Members of the public enjoy unrestricted access to all reports of the Congressional Research Service, according to the Librarian of Congress, Dr. James H. Billington.
“Though CRS has no direct public mission, at present the public has unfettered access to the full inventory of CRS Reports for the Congress at no cost through the office of any Member or committee,” he wrote in an April 4 letter (pdf) to Amy Bennett of Openthegovernment.org.
Unfortunately, that assertion is quite wrong. The public does not have access to the full inventory of CRS Reports. There is not even a public index of CRS reports that would enable people to request specific reports by title.
If you find this sort of thing totally fascinating, please familiarize yourself with the work that OpenCRS is doing and see if there is a way you can help them. Just look at all this good stuff. [freegovinfo]

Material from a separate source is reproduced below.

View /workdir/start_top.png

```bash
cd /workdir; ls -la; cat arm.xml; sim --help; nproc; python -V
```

There was so much good stuff in the Carnival yesterday, that I didn’t append some of my favorite links from the week, but here they are.

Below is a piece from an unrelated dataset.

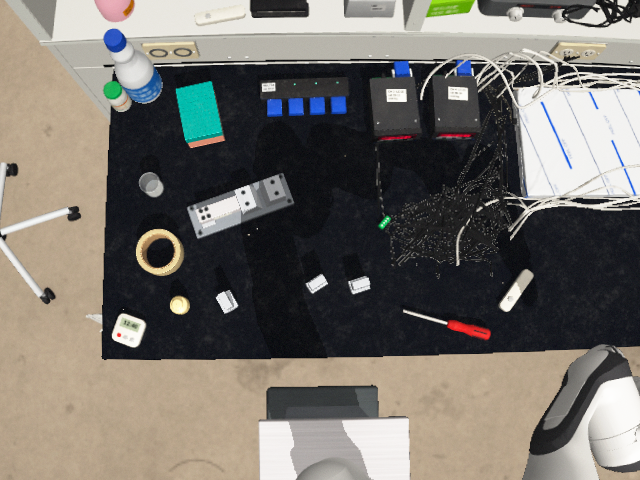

- Two links about Google Books. One is Scott Boren’s long piece on LISNews about full txt serching in books. What you can search and how you can search it. Great well-researched piece. The second is Julia Tryon’s contribution to FreeGovInfo concerning the amount of government information available via Google Books. Google provides no statistics. This will be part of an ongoing project she’ll be working on there, stay tuned.
When looking at the search results in Google for publisher field has GPO, I found 141,600 items, only 82,487 of which were available in the full view. And although it is nice to think that we have the full text for 82,487 documents, not all of them can be used. I randomly picked a title to see how it looked and chose the Statistical Abstract for 1954. The pages were clear enough to read easily but on every even numbered page part of the right hand column was chopped off.

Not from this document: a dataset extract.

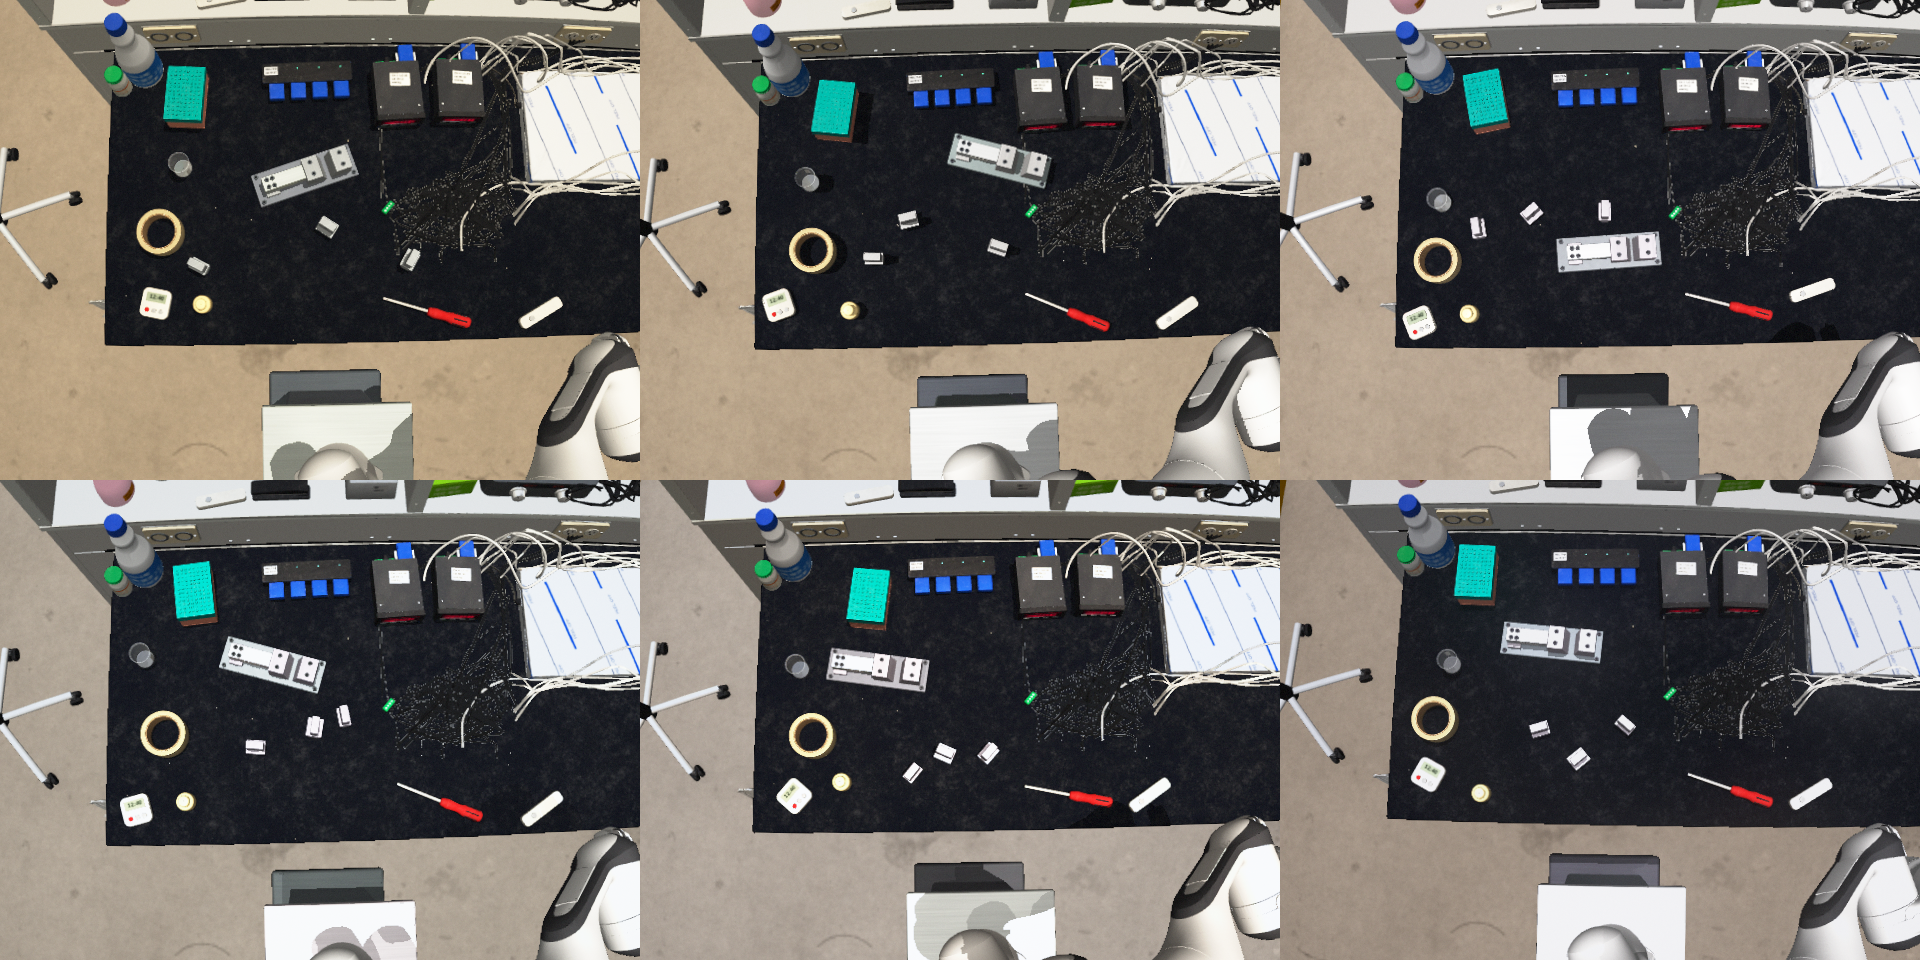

- Also from FreeGovInfo comes this analysis of Google Video’s closing and what happened to all those DRMed video files that people supposedly “purchased” Please read Part I: DRM Killed the Files and also Part II: Why the Google Video story should scare you.
- Karen Schneider has been writing some great stuff lately. It’s been fun to see her getting into what I see as the more technical side of librarianing because her explanations of techie stuff are clear and free of nonsense while still being readable and engaging. Her article in Library Journal Lots of Librarians Can Keep Stuff Safe about LOCKSS and Portico really helped me understand the fairly complicated world of e-journal archiving.
- Bryan Herzog’s always-excellent blog has pulled some Reader’s Advisory suggestions off of ME-LIBS the Maine Librarie dicussion list and added his own commentary. Brian also made a custom book review search using Google’s custom search function. Very very nice. I’d love to see someone toss together a page of Google Custom Searches that were useful to librarians. Has anyone done this? I’ve already made a Custom Ego Search but that’s not the same thing.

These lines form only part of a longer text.